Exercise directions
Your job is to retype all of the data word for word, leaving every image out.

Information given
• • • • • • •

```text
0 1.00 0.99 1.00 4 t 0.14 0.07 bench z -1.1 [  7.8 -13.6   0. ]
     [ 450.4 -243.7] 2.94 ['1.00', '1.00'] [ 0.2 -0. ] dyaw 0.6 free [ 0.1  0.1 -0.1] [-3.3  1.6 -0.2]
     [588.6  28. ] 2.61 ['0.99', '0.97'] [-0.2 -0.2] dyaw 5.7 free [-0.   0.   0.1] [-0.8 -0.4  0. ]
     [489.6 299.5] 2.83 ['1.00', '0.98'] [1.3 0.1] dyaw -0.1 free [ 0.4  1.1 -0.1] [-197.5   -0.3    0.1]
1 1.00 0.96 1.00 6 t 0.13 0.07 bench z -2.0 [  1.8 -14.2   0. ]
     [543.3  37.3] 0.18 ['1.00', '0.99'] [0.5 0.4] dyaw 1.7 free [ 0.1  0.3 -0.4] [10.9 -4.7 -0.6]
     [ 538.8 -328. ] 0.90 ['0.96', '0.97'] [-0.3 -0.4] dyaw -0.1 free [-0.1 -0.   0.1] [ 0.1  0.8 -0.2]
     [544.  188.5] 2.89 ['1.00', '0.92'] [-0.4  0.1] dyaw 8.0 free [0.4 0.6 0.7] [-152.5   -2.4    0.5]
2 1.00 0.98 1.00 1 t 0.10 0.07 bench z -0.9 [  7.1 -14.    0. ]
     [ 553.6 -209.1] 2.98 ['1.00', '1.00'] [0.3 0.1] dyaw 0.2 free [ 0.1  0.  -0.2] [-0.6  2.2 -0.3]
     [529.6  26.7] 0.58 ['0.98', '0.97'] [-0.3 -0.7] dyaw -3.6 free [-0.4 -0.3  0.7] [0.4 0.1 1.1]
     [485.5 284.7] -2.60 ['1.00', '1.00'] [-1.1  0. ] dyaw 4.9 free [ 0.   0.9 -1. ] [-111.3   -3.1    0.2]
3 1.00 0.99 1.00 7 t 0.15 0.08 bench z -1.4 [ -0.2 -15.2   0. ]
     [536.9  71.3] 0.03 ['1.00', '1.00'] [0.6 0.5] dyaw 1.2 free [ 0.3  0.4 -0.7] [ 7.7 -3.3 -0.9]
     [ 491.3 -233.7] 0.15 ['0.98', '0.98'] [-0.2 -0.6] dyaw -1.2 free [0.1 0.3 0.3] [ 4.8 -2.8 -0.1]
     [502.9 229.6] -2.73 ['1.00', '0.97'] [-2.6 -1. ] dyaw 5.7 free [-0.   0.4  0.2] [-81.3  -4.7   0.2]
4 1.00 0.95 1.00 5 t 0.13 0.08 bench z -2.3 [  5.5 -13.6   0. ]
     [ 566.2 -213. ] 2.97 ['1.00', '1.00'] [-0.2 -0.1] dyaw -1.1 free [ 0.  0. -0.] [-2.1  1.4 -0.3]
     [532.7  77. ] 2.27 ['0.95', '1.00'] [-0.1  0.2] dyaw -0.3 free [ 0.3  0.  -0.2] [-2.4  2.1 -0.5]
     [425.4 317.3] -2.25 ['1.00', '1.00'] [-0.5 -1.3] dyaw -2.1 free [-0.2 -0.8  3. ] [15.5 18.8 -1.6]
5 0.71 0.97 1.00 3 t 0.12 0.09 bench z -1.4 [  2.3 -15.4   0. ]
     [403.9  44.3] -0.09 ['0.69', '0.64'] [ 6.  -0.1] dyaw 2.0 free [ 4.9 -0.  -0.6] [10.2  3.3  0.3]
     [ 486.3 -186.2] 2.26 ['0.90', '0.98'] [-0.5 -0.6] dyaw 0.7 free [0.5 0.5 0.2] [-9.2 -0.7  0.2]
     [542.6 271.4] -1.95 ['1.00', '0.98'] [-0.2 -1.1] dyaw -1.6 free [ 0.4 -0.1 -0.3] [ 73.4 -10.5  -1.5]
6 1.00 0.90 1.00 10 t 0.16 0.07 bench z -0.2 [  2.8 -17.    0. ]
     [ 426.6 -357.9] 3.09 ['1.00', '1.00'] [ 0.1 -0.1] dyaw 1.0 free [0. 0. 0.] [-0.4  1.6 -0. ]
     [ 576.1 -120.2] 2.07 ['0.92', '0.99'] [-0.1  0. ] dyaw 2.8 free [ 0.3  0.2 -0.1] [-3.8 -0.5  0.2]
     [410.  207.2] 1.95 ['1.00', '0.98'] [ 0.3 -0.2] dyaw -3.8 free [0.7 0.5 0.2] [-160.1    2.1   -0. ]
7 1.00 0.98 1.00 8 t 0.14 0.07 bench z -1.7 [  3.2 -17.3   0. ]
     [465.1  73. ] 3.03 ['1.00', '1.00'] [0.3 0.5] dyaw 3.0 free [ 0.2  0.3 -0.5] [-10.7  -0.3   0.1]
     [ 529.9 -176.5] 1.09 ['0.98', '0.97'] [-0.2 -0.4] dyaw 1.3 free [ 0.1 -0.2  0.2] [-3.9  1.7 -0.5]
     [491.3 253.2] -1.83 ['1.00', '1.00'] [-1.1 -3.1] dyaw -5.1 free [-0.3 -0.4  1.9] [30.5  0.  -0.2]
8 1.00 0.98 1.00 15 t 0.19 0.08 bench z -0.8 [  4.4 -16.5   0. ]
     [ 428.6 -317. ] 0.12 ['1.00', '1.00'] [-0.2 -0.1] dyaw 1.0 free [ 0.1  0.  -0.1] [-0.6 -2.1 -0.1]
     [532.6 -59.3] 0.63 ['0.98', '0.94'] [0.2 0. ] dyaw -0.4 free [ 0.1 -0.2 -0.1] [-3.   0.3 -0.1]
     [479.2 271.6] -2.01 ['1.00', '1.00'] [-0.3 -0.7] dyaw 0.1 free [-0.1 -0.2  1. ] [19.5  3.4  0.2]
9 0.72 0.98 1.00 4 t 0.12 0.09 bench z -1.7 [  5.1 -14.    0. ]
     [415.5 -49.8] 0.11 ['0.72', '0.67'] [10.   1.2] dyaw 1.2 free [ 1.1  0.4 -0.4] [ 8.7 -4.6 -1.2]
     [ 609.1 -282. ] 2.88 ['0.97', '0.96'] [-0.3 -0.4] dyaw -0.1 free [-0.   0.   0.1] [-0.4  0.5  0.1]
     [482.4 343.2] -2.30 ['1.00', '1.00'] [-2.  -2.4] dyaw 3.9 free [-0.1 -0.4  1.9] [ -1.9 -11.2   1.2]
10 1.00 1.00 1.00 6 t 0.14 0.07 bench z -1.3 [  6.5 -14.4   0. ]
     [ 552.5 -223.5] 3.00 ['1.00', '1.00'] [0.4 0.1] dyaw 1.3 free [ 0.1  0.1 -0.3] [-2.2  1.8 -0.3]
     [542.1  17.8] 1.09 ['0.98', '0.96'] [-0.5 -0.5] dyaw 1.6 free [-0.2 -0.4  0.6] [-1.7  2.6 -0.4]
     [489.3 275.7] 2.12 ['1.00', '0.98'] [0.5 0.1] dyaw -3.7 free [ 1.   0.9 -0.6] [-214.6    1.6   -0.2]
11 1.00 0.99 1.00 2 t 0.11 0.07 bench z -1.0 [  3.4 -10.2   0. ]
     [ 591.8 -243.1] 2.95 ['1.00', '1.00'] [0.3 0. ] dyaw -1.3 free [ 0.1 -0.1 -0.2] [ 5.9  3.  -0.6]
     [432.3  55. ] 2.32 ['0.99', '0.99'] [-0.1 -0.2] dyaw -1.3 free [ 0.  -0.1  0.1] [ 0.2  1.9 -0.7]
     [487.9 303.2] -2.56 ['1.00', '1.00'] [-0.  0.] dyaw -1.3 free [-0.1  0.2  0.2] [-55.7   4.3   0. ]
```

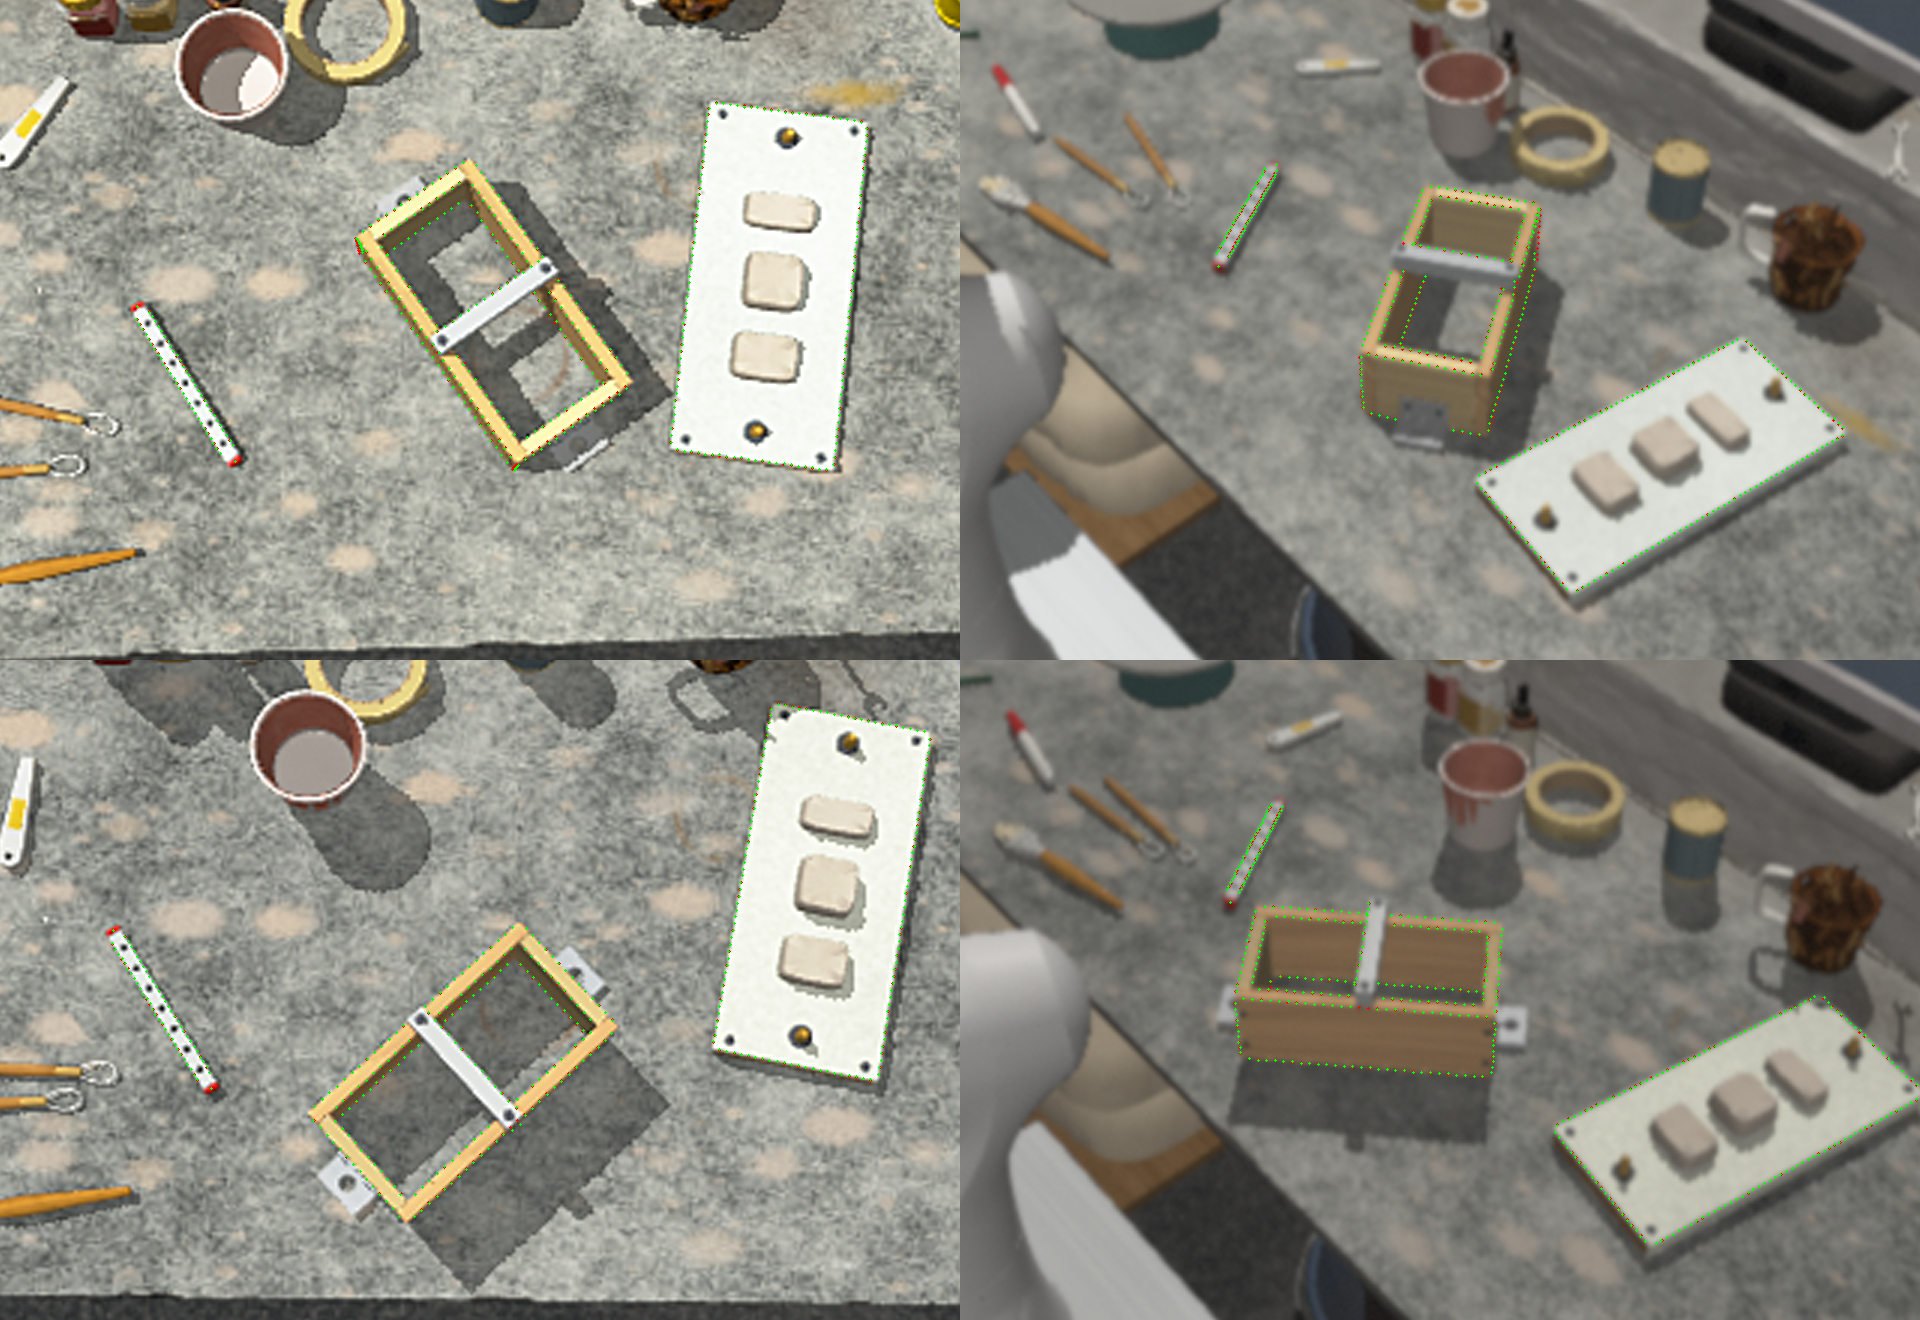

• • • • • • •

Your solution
```text
0 1.00 0.99 1.00 4 t 0.14 0.07 bench z -1.1 [  7.8 -13.6   0. ]
     [ 450.4 -243.7] 2.94 ['1.00', '1.00'] [ 0.2 -0. ] dyaw 0.6 free [ 0.1  0.1 -0.1] [-3.3  1.6 -0.2]
     [588.6  28. ] 2.61 ['0.99', '0.97'] [-0.2 -0.2] dyaw 5.7 free [-0.   0.   0.1] [-0.8 -0.4  0. ]
     [489.6 299.5] 2.83 ['1.00', '0.98'] [1.3 0.1] dyaw -0.1 free [ 0.4  1.1 -0.1] [-197.5   -0.3    0.1]
1 1.00 0.96 1.00 6 t 0.13 0.07 bench z -2.0 [  1.8 -14.2   0. ]
     [543.3  37.3] 0.18 ['1.00', '0.99'] [0.5 0.4] dyaw 1.7 free [ 0.1  0.3 -0.4] [10.9 -4.7 -0.6]
     [ 538.8 -328. ] 0.90 ['0.96', '0.97'] [-0.3 -0.4] dyaw -0.1 free [-0.1 -0.   0.1] [ 0.1  0.8 -0.2]
     [544.  188.5] 2.89 ['1.00', '0.92'] [-0.4  0.1] dyaw 8.0 free [0.4 0.6 0.7] [-152.5   -2.4    0.5]
2 1.00 0.98 1.00 1 t 0.10 0.07 bench z -0.9 [  7.1 -14.    0. ]
     [ 553.6 -209.1] 2.98 ['1.00', '1.00'] [0.3 0.1] dyaw 0.2 free [ 0.1  0.  -0.2] [-0.6  2.2 -0.3]
     [529.6  26.7] 0.58 ['0.98', '0.97'] [-0.3 -0.7] dyaw -3.6 free [-0.4 -0.3  0.7] [0.4 0.1 1.1]
     [485.5 284.7] -2.60 ['1.00', '1.00'] [-1.1  0. ] dyaw 4.9 free [ 0.   0.9 -1. ] [-111.3   -3.1    0.2]
3 1.00 0.99 1.00 7 t 0.15 0.08 bench z -1.4 [ -0.2 -15.2   0. ]
     [536.9  71.3] 0.03 ['1.00', '1.00'] [0.6 0.5] dyaw 1.2 free [ 0.3  0.4 -0.7] [ 7.7 -3.3 -0.9]
     [ 491.3 -233.7] 0.15 ['0.98', '0.98'] [-0.2 -0.6] dyaw -1.2 free [0.1 0.3 0.3] [ 4.8 -2.8 -0.1]
     [502.9 229.6] -2.73 ['1.00', '0.97'] [-2.6 -1. ] dyaw 5.7 free [-0.   0.4  0.2] [-81.3  -4.7   0.2]
4 1.00 0.95 1.00 5 t 0.13 0.08 bench z -2.3 [  5.5 -13.6   0. ]
     [ 566.2 -213. ] 2.97 ['1.00', '1.00'] [-0.2 -0.1] dyaw -1.1 free [ 0.  0. -0.] [-2.1  1.4 -0.3]
     [532.7  77. ] 2.27 ['0.95', '1.00'] [-0.1  0.2] dyaw -0.3 free [ 0.3  0.  -0.2] [-2.4  2.1 -0.5]
     [425.4 317.3] -2.25 ['1.00', '1.00'] [-0.5 -1.3] dyaw -2.1 free [-0.2 -0.8  3. ] [15.5 18.8 -1.6]
5 0.71 0.97 1.00 3 t 0.12 0.09 bench z -1.4 [  2.3 -15.4   0. ]
     [403.9  44.3] -0.09 ['0.69', '0.64'] [ 6.  -0.1] dyaw 2.0 free [ 4.9 -0.  -0.6] [10.2  3.3  0.3]
     [ 486.3 -186.2] 2.26 ['0.90', '0.98'] [-0.5 -0.6] dyaw 0.7 free [0.5 0.5 0.2] [-9.2 -0.7  0.2]
     [542.6 271.4] -1.95 ['1.00', '0.98'] [-0.2 -1.1] dyaw -1.6 free [ 0.4 -0.1 -0.3] [ 73.4 -10.5  -1.5]
6 1.00 0.90 1.00 10 t 0.16 0.07 bench z -0.2 [  2.8 -17.    0. ]
     [ 426.6 -357.9] 3.09 ['1.00', '1.00'] [ 0.1 -0.1] dyaw 1.0 free [0. 0. 0.] [-0.4  1.6 -0. ]
     [ 576.1 -120.2] 2.07 ['0.92', '0.99'] [-0.1  0. ] dyaw 2.8 free [ 0.3  0.2 -0.1] [-3.8 -0.5  0.2]
     [410.  207.2] 1.95 ['1.00', '0.98'] [ 0.3 -0.2] dyaw -3.8 free [0.7 0.5 0.2] [-160.1    2.1   -0. ]
7 1.00 0.98 1.00 8 t 0.14 0.07 bench z -1.7 [  3.2 -17.3   0. ]
     [465.1  73. ] 3.03 ['1.00', '1.00'] [0.3 0.5] dyaw 3.0 free [ 0.2  0.3 -0.5] [-10.7  -0.3   0.1]
     [ 529.9 -176.5] 1.09 ['0.98', '0.97'] [-0.2 -0.4] dyaw 1.3 free [ 0.1 -0.2  0.2] [-3.9  1.7 -0.5]
     [491.3 253.2] -1.83 ['1.00', '1.00'] [-1.1 -3.1] dyaw -5.1 free [-0.3 -0.4  1.9] [30.5  0.  -0.2]
8 1.00 0.98 1.00 15 t 0.19 0.08 bench z -0.8 [  4.4 -16.5   0. ]
     [ 428.6 -317. ] 0.12 ['1.00', '1.00'] [-0.2 -0.1] dyaw 1.0 free [ 0.1  0.  -0.1] [-0.6 -2.1 -0.1]
     [532.6 -59.3] 0.63 ['0.98', '0.94'] [0.2 0. ] dyaw -0.4 free [ 0.1 -0.2 -0.1] [-3.   0.3 -0.1]
     [479.2 271.6] -2.01 ['1.00', '1.00'] [-0.3 -0.7] dyaw 0.1 free [-0.1 -0.2  1. ] [19.5  3.4  0.2]
9 0.72 0.98 1.00 4 t 0.12 0.09 bench z -1.7 [  5.1 -14.    0. ]
     [415.5 -49.8] 0.11 ['0.72', '0.67'] [10.   1.2] dyaw 1.2 free [ 1.1  0.4 -0.4] [ 8.7 -4.6 -1.2]
     [ 609.1 -282. ] 2.88 ['0.97', '0.96'] [-0.3 -0.4] dyaw -0.1 free [-0.   0.   0.1] [-0.4  0.5  0.1]
     [482.4 343.2] -2.30 ['1.00', '1.00'] [-2.  -2.4] dyaw 3.9 free [-0.1 -0.4  1.9] [ -1.9 -11.2   1.2]
10 1.00 1.00 1.00 6 t 0.14 0.07 bench z -1.3 [  6.5 -14.4   0. ]
     [ 552.5 -223.5] 3.00 ['1.00', '1.00'] [0.4 0.1] dyaw 1.3 free [ 0.1  0.1 -0.3] [-2.2  1.8 -0.3]
     [542.1  17.8] 1.09 ['0.98', '0.96'] [-0.5 -0.5] dyaw 1.6 free [-0.2 -0.4  0.6] [-1.7  2.6 -0.4]
     [489.3 275.7] 2.12 ['1.00', '0.98'] [0.5 0.1] dyaw -3.7 free [ 1.   0.9 -0.6] [-214.6    1.6   -0.2]
11 1.00 0.99 1.00 2 t 0.11 0.07 bench z -1.0 [  3.4 -10.2   0. ]
     [ 591.8 -243.1] 2.95 ['1.00', '1.00'] [0.3 0. ] dyaw -1.3 free [ 0.1 -0.1 -0.2] [ 5.9  3.  -0.6]
     [432.3  55. ] 2.32 ['0.99', '0.99'] [-0.1 -0.2] dyaw -1.3 free [ 0.  -0.1  0.1] [ 0.2  1.9 -0.7]
     [487.9 303.2] -2.56 ['1.00', '1.00'] [-0.  0.] dyaw -1.3 free [-0.1  0.2  0.2] [-55.7   4.3   0. ]
```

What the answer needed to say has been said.